Consider, for a moment, the purpose of offering benefits to
your employees. All pious mouthing aside, benefits are part of the compensation
package which the company uses to attract the best available workers – or, at
least, employees of sufficient quality to suit its requirements. If a given
company offers better compensation than others in the same industry, whether
that means higher pay, better health insurance, dental and vision insurance,
retirement plans or other benefits, then jobs offered by that company will be
more desirable, creating greater competition for those positions and giving the
company access to a greater selection of possible employees. It is important to
note that while access to adequate health care may be considered a basic civil
right, having somebody else pay for it generally isn’t, which is why there are
so many jobs that do not offer acceptable medical insurance – and why the
Affordable Care Act was required in the first place…
Given that this is the primary function of all compensation
elements from the company’s standpoint, intentionally degrading any part of the
compensation package is counterproductive to the point of idiocy. Any measure
which makes the package less attractive – which eliminating coverage for desired
services most assuredly does – lowers the company’s ability to attract or
retain the best personnel. This lowers productivity, lowers profitability, and
generally decreases the overall value of the firm. In this specific case, negative
feelings generated by the policy (and the lawsuit to protect it) also represent
an excellent chance of angering or alienating employees who already work for
the company and do not have the option of quitting – including member of the
workforce connected to the issue by politics or ideology as well as by biology.
This will lower productivity still further, and that doesn’t even consider the
impact the company’s position is having on public relations and customer retention…

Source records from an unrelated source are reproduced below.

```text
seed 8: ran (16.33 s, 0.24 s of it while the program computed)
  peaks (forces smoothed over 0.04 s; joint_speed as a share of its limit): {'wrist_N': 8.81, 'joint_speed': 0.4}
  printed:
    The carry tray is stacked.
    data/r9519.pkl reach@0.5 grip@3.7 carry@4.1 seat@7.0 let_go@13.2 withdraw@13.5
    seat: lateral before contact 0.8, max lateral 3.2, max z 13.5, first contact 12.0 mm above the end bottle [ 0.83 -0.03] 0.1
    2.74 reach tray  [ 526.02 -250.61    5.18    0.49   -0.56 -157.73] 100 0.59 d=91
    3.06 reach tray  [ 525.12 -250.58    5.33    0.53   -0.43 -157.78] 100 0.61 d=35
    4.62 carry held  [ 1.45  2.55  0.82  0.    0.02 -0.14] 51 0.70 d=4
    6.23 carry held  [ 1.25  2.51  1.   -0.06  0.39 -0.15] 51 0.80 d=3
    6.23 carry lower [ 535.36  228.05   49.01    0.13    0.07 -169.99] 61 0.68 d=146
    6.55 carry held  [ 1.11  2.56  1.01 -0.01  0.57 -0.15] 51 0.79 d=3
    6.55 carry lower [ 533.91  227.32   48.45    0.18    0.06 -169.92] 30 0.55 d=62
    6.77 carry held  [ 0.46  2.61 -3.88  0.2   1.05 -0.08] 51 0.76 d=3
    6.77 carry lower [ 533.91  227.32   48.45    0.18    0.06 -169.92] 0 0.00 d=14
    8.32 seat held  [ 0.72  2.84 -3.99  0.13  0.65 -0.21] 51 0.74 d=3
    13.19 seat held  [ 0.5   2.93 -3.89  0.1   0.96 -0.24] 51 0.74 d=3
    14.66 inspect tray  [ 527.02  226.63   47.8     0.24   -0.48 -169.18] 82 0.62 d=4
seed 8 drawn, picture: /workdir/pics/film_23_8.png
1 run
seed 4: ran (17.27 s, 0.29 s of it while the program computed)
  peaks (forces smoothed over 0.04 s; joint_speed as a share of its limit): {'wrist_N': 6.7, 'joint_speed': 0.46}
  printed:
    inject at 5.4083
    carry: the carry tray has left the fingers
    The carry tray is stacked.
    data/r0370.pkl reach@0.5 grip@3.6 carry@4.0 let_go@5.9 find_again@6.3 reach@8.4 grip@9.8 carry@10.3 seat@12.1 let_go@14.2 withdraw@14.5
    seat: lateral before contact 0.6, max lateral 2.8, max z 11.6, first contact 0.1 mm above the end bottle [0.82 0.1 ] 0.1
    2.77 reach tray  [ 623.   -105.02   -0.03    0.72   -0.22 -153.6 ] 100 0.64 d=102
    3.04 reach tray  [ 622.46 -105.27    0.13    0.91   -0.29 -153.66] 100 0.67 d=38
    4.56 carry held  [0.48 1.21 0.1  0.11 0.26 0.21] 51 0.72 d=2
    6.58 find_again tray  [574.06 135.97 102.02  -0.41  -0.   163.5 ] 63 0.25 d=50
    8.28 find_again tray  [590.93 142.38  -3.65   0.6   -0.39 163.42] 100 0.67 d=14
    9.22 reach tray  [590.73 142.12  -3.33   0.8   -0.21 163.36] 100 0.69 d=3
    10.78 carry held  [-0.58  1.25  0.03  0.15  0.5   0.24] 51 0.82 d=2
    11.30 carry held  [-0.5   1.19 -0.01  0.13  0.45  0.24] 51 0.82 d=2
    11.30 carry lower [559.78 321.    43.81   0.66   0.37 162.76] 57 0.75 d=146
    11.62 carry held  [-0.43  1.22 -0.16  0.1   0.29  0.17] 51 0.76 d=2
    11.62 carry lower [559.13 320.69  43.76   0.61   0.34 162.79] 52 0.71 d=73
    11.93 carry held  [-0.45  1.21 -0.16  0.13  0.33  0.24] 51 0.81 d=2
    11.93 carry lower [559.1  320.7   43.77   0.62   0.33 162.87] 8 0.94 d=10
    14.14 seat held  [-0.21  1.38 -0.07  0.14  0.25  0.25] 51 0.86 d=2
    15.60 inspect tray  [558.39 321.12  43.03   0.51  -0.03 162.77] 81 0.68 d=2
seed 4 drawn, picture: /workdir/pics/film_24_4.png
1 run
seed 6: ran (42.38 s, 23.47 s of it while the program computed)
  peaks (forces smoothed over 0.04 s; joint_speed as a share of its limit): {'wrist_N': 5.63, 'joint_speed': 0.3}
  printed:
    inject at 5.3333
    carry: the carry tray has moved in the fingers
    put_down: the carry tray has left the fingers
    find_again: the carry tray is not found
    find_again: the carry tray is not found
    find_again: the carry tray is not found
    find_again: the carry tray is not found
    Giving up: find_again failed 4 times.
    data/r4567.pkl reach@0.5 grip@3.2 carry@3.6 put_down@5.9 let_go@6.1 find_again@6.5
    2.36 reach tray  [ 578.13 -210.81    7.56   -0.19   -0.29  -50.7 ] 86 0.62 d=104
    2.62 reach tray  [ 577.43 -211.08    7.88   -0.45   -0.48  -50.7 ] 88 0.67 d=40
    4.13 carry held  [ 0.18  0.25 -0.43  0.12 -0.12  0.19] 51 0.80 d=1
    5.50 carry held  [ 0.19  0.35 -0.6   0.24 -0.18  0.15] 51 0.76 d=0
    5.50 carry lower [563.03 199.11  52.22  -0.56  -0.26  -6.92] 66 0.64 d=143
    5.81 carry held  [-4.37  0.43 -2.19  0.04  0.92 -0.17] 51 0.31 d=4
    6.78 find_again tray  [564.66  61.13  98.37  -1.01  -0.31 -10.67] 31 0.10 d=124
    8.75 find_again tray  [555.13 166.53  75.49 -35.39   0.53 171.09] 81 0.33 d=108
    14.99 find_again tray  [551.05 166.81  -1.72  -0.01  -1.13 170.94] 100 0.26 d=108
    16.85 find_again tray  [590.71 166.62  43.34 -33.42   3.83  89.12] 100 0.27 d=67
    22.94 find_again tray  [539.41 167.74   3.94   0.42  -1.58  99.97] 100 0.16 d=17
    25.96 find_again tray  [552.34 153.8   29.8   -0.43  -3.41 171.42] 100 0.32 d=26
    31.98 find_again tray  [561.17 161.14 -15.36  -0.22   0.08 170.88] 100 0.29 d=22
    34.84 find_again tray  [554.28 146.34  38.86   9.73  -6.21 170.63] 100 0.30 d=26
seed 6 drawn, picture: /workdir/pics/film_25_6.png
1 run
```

Now, as already noted, there are companies that do not offer
health benefits of any kind, and from a purely strategic standpoint we can
understand why. If employee relations are not a priority – if the labor situation
in their industry is effectively a buyer’s market – then a company may not need
any advantage to obtain the best employees, and if workers in that industry are
considered easily interchangeable there may not be any great pressure to retain
them, either. Alternately, a given company or industry may have an operating
margin so thin that offering any additional compensation would make their
business model untenable; the choice might be between higher wages and other
benefits, for example. This is the first case of which I’m aware in which a
company has decided to intentionally hamstring itself because of the religious
convictions of the ownership, though – even assuming that’s actually what is
happening…
Personally, I find the religious argument difficult to
accept – especially since nothing the company does can prevent its employees
from using the disputed birth control methods if they can find another way to pay
the resulting medical bills. If the owners of a business actually support any
religious belief, it seems obvious that it would be preferable to run the
business effectively and use the resulting higher profits to support whatever
ministry or other activities those beliefs require, rather than destroy the
business and galvanize the opposition into the kind of action that could
actually set back the owners’ religious goals. Or, to put it another way, in
addition to the various legal, ethical, political, civil, social, customer
relations, community relations, public image, employee relations and financial arguments
against this policy, the whole concept is also stupid to the point where I can’t
even think of a bad metaphor for how stupid it is. And the worst of the legal
implications may be yet to come…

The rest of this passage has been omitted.